Patterns in Individual Blood Count Trajectories in the UK Biobank Characterise Disease-Specific Signatures and Anticipate Pan-Cancer Risk

Original Abstract

We investigate the longitudinal behaviour of blood markers from common haematological tests as a marker of disease and as a function of disease progression in a variety of conditions including cancer, cardiovascular disease, and infections. We study confounding and non-confounding factors to allow for the earlier detection of disease and conditions based on their longitudinal signatures from biomarker patterns commonly measured in popular and scalable common blood tests across routine clinical tests, in particular the Complete Blood Count (CBC or FBC). Our analysis with normalised temporal profiles and machine learning techniques even before any symptoms appear demonstrates that analyte-group patterns found in blood testing are disease sensitive and disease specific.

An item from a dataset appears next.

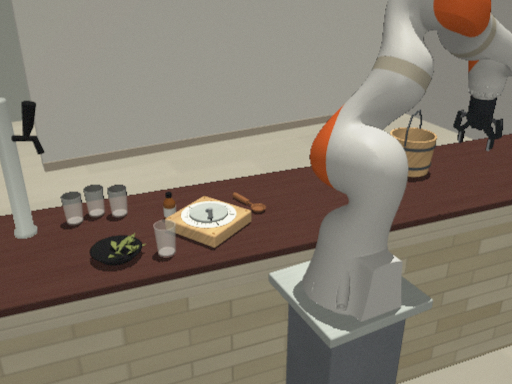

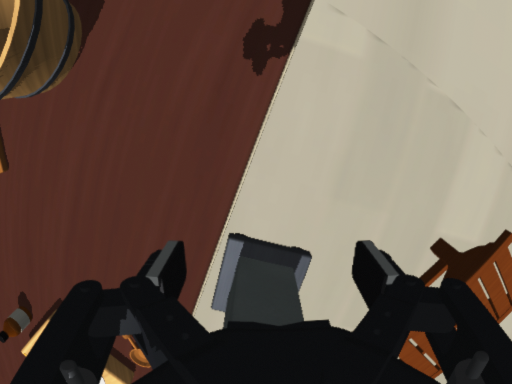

We demonstrate that CBC markers contribute to the majority of the predictive signal, while biochemistry and other blood panels provide only a modest additional gain mostly associated to very the individual disease for which the test was designed (e.g. CRP, liver enzymes, blood sugar). Our results demonstrate how regular monitoring, computational intelligence, and machine learning applied to longitudinal CBC data can converge to uncover disease patterns, advancing the potential for precision healthcare and predictive medicine on a mass scale leveraging an existing and pervasive blood test.